We have a similar experience on our floor now. I work on a surgical floor and we have a patient who is 60 something days post op from complete removal of her small bowel secondary to necrosis, septic and almost dead pre-op. After spending 34 days on a vent this poor soul is on TPN, wound vac, insulin gtt with every 2 hr CBG, raging antibiotic resistant infections and recurring systemic yeast infections from the futile attempts at erraticating the infection which you can smell despite how well she is cleaned. This patient has incessant diarrhea (CDiff) and when the family comes we get reemed out because "mama smells" and insisting she wear a gown they bring from home because she just doesn't look like mama in that hospital gown, of course I refuse, but they will put it on anyway cuz Sally Jane (not her real name) put this here velcro on the sleeve so it can get over the lines!!!. Poor mama is minimally responsive except for the groans and tears. When I am am providing care I am continually apologizing to this lady for changing the dressing on her abdomen, sticking her finger, she will make eye contact with me and I feel like she is begging me to stop. The surgeon has made multiple attempts to convince this family to make her a DNR but they want everything done to keep mama alive, constantly telling him to not let mama die. The doc is in the process of finding another doctor to take over her care because he is blunt enough to tell the family that this goes against every fiber of his being. She has swirled around the tubes a couple of nights threatening to crash and this doc just wants to turn her care over before we have to resucitate her and go down the road of the ventilator again. Would you be surprised to know that it has been very difficult to find a physician willing to take over care? Maybe you should give me the names of some of the physician's you guys are talking about who keep hanging on.. (j/k)

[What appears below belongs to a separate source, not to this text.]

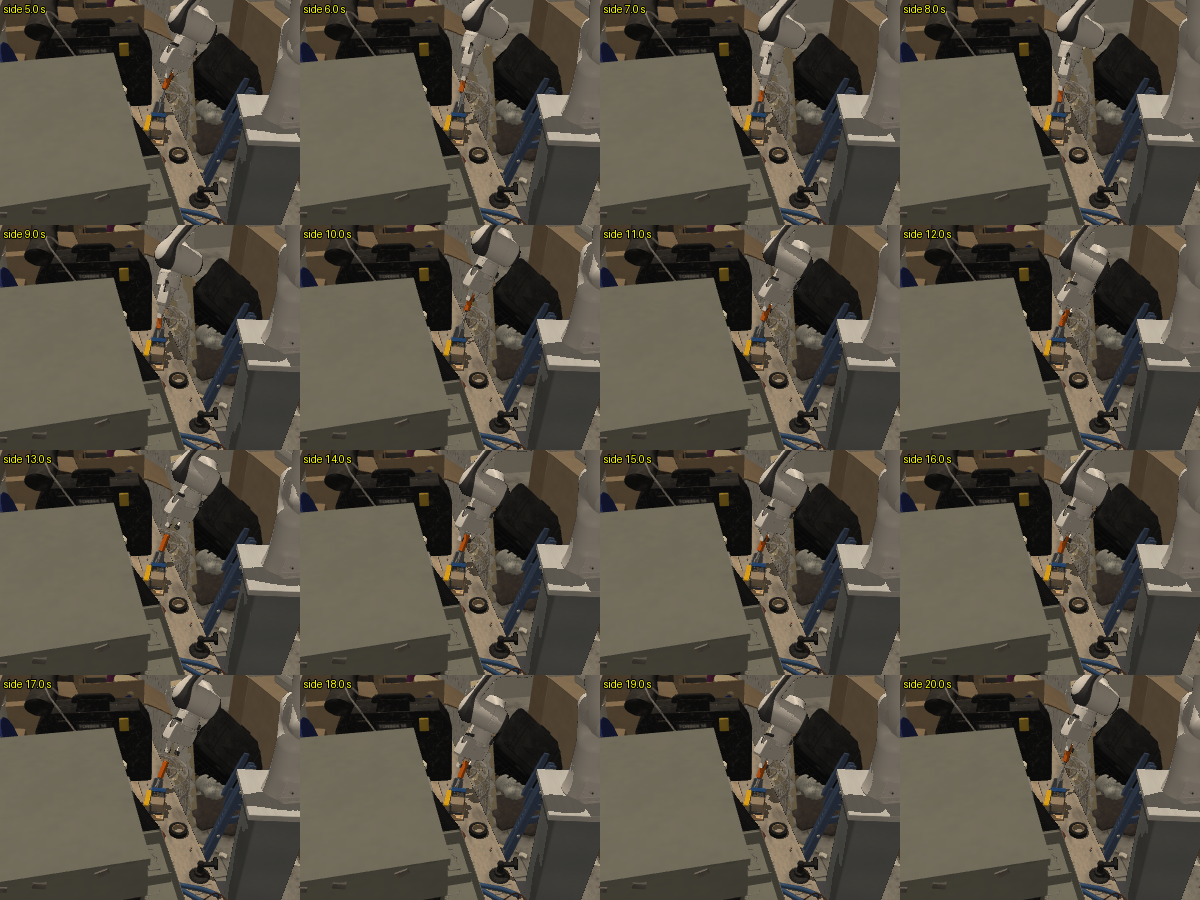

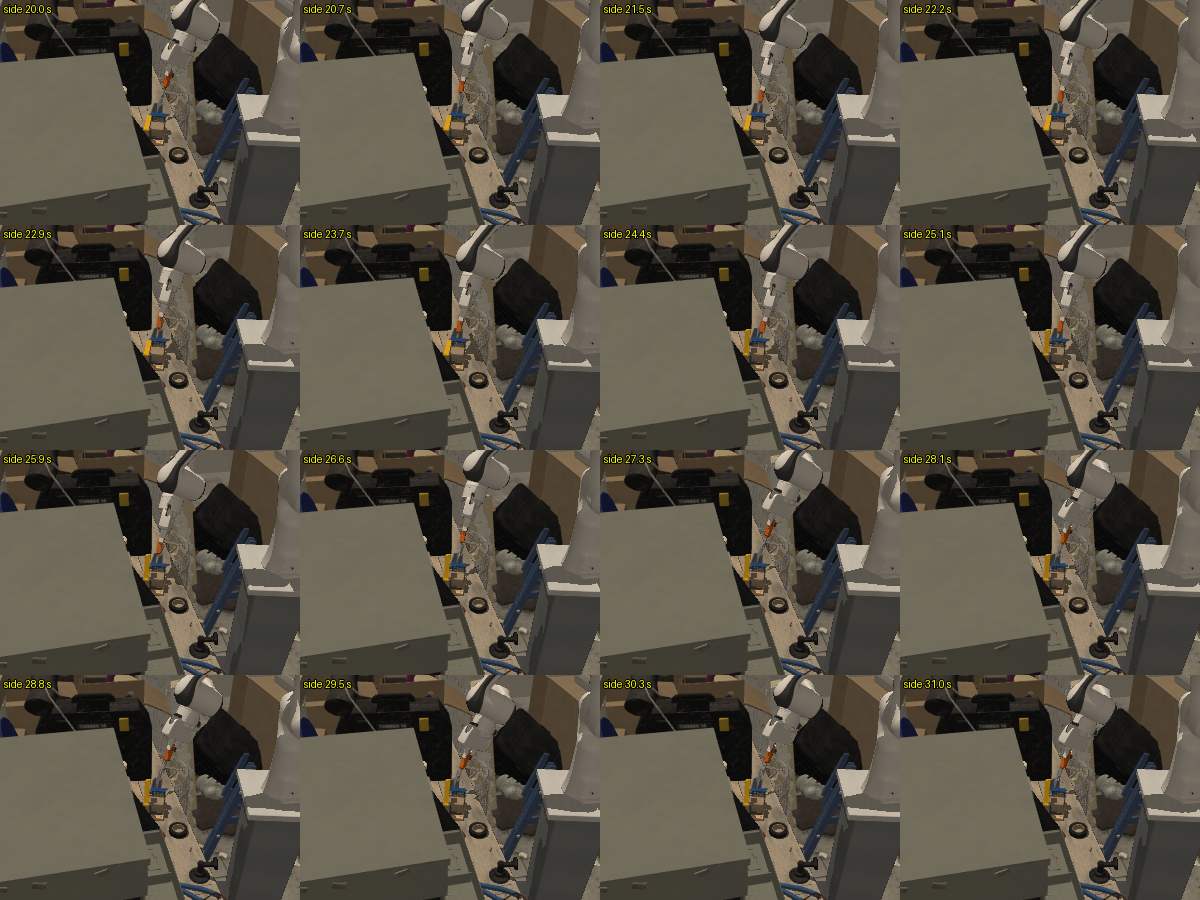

I am new to the forum but would like to reply to the "futile care"thread. I am a pediatric lpn in a hospital and homecare settings and I have to agree how horrible it is to watch this stuff happen.I have come to the conclusion that #1 most people have no idea what it is like to code someone at any age and#2-with kids,they just cant let them go. I recently had a 27 month old who was found floating ia a contaminated swimming pool. Tha paramedics coded him with more meds than i've seen an adult coded with.He ended up neurologically devestated.His parents had him a full code, trached,gt,d and so on.Some brilliant doc suggested if they put him in a hyperbaric chamber he may regain some function (this is 7 months after the accident)So, they sold their house to pay 2G's a pop at a chamber in a strip mall!In 5 years of peds, that was a hard case!I went in one night to give him one of many narcs he was on due to storming episodes and found mom crying(he is her only child).She says to me "he just smiled in his sleep-he's never done that since the accident".I was speechless for the 1st time ever. What could i say to her?That was so sad.I'm a mom of a 2 and 5 year old and i hope that i would not do that to my child but then again,i dont know. But definately a huge moral dilemma.